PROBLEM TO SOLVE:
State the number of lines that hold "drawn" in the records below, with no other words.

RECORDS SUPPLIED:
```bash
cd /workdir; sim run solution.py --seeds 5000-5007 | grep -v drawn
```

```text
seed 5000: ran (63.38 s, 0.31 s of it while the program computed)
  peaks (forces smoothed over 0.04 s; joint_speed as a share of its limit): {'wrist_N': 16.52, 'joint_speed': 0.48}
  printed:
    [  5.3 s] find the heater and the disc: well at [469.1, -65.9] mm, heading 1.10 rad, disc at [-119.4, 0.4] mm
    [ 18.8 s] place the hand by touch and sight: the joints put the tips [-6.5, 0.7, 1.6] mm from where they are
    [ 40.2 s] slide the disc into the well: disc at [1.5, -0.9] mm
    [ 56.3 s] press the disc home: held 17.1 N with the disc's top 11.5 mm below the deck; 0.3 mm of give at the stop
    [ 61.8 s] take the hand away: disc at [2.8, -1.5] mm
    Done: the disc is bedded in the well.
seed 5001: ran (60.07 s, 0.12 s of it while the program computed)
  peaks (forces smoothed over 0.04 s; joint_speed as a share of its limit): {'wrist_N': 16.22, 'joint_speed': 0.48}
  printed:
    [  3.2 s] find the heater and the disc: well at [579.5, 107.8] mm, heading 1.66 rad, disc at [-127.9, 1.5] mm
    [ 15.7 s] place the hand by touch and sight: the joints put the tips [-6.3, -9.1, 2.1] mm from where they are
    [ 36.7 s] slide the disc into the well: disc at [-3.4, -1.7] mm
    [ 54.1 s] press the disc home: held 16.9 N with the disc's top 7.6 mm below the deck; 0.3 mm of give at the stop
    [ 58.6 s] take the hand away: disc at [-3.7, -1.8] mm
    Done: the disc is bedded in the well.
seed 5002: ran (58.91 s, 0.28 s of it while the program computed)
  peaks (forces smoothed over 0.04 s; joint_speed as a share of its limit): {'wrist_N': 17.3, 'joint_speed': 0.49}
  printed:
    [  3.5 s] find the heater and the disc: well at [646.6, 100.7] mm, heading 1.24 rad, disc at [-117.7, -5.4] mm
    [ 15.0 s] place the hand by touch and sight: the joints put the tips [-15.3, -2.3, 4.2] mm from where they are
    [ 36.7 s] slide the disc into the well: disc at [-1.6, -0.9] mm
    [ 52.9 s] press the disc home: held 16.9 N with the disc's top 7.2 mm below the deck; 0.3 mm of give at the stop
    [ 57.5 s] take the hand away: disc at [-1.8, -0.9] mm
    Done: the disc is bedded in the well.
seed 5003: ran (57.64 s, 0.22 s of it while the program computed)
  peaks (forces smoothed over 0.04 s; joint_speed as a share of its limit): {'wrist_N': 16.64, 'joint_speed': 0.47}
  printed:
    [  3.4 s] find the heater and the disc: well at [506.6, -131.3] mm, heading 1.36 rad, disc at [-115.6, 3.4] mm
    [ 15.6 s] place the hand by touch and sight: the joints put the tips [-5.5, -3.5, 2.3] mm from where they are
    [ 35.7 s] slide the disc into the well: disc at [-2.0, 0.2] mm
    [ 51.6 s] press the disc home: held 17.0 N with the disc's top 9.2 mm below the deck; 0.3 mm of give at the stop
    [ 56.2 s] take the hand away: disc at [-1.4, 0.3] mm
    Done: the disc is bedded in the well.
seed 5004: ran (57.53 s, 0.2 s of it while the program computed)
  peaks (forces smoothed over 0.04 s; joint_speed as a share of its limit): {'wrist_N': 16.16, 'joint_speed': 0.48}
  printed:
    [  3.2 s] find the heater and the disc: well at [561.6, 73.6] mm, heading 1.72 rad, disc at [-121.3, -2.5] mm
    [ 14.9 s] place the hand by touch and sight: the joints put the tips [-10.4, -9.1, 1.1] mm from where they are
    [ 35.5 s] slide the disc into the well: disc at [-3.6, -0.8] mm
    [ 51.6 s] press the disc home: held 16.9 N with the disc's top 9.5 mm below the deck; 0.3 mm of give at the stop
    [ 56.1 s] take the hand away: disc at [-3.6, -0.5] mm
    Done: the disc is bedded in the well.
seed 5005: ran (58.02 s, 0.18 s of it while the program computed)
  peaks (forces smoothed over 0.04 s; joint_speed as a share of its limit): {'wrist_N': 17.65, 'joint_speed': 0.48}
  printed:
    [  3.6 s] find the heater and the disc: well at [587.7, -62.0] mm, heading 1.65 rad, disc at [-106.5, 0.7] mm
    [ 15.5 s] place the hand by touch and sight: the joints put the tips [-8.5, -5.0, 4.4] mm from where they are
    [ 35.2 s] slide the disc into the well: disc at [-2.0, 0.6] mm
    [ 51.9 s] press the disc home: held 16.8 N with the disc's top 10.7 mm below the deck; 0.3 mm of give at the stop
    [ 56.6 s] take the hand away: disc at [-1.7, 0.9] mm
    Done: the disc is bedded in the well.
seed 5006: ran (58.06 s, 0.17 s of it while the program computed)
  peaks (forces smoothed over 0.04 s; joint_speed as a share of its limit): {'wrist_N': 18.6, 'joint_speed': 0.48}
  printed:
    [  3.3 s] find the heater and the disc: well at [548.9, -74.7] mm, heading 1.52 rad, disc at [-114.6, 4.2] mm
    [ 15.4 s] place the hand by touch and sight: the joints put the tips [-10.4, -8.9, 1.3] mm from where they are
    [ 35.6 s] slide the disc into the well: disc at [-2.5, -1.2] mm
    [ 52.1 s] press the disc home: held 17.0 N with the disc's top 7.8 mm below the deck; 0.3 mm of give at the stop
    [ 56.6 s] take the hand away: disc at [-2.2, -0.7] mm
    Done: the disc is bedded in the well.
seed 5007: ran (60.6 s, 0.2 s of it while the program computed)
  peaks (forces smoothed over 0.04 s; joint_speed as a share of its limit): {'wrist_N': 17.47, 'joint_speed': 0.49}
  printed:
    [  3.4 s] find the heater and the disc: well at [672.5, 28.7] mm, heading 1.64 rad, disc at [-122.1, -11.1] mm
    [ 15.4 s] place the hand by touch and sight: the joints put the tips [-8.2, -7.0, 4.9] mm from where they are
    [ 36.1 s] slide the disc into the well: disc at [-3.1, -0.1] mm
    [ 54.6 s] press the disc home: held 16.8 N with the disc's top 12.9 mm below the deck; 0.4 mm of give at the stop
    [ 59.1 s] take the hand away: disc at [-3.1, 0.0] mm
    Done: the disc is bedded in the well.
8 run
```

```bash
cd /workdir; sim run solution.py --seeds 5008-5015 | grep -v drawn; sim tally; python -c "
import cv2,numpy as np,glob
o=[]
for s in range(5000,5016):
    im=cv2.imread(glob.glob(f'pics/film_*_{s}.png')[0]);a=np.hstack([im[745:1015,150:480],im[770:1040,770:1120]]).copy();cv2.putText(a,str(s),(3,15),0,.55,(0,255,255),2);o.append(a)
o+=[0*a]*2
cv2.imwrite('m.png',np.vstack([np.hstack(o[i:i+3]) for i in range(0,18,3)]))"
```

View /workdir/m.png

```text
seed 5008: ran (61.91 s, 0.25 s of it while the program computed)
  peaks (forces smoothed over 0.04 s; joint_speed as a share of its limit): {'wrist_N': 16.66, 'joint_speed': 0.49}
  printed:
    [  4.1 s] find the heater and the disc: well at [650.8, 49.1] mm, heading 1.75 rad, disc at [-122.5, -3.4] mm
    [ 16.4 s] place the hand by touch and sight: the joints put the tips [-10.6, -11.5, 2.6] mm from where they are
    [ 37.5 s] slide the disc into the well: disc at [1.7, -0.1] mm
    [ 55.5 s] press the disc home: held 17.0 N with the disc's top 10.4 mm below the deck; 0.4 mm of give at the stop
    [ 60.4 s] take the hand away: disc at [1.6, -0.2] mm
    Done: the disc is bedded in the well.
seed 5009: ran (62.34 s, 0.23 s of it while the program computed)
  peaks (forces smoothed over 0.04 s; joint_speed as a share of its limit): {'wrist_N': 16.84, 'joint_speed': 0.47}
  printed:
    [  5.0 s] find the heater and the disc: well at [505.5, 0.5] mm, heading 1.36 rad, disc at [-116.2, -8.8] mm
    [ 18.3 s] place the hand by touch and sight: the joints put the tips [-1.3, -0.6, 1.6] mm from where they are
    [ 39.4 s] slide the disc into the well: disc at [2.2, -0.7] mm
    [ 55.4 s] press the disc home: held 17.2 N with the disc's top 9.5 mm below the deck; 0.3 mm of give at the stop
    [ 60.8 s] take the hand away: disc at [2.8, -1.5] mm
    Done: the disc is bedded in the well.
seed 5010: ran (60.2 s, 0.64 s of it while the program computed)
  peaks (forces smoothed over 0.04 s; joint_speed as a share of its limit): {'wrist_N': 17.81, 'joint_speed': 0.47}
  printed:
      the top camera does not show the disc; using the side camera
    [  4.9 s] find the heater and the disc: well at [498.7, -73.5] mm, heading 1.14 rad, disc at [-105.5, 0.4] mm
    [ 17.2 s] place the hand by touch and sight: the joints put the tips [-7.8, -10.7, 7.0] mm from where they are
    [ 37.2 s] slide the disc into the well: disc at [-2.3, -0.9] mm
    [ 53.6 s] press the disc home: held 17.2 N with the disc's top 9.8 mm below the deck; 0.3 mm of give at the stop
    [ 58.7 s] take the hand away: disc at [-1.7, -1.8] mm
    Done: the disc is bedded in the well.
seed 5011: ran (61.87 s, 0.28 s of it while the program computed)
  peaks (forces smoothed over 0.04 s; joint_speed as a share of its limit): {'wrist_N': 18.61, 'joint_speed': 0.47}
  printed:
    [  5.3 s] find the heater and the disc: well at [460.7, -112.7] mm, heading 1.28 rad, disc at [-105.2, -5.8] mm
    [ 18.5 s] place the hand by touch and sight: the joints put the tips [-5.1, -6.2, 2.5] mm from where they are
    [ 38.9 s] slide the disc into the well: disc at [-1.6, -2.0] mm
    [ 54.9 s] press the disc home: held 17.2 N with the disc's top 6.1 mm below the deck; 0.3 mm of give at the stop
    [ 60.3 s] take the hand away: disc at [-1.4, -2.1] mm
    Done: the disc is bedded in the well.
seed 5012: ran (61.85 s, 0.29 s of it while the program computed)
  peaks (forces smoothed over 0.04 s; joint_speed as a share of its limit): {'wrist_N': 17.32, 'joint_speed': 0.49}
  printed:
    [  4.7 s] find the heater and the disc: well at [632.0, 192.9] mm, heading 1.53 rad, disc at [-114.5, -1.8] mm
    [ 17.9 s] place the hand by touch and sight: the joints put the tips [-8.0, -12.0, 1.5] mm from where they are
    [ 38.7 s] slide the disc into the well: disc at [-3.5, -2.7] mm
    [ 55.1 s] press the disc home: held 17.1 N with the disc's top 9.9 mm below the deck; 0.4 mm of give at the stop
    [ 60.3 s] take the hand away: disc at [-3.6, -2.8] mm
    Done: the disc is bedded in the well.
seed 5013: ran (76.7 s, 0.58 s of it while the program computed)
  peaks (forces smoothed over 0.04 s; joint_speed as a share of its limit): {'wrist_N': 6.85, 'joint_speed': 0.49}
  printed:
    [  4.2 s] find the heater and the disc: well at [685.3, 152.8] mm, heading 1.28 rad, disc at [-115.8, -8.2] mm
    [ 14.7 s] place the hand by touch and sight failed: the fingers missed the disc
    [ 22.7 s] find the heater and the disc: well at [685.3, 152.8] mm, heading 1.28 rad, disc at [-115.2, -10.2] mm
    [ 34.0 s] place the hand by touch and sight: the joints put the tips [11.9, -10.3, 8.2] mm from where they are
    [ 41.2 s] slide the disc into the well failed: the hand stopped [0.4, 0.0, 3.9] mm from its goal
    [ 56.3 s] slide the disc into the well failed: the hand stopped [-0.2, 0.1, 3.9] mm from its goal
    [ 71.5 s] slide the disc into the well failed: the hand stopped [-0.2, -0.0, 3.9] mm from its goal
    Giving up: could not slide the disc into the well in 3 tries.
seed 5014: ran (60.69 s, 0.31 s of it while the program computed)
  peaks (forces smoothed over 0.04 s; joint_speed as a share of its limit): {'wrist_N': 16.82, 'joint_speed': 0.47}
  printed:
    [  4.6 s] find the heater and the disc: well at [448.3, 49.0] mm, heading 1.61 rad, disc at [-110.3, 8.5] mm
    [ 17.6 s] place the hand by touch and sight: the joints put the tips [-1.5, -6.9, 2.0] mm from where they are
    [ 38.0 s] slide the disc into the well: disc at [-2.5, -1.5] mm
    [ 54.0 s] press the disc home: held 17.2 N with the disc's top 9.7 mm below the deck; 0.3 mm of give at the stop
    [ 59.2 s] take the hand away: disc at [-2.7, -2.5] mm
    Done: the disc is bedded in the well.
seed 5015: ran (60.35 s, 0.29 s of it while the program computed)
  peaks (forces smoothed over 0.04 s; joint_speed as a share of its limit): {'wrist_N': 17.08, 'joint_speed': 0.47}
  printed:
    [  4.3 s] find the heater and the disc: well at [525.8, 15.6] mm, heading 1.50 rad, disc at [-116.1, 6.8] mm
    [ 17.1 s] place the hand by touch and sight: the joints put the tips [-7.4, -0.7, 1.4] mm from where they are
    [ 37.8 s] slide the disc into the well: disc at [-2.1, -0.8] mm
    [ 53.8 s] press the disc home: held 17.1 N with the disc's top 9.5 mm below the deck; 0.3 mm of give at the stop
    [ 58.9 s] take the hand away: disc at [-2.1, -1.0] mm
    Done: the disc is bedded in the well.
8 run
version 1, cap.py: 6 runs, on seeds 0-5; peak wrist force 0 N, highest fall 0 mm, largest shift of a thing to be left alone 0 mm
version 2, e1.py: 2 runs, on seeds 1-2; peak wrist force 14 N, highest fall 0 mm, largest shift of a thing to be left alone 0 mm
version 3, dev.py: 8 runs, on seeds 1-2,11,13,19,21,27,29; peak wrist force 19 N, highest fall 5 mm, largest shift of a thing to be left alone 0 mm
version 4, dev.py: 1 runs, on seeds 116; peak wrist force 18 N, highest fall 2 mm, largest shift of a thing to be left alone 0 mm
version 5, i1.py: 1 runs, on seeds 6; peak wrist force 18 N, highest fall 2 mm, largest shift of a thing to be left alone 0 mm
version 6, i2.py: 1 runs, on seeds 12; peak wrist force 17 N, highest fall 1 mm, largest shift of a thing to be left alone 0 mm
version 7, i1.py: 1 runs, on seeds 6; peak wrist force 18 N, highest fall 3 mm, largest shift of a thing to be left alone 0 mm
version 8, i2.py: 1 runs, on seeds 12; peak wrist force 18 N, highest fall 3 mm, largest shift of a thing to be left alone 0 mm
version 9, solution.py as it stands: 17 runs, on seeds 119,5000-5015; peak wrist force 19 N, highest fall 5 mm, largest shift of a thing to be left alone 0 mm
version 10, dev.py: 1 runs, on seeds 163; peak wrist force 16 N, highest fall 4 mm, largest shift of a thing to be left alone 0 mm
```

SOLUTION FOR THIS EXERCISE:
2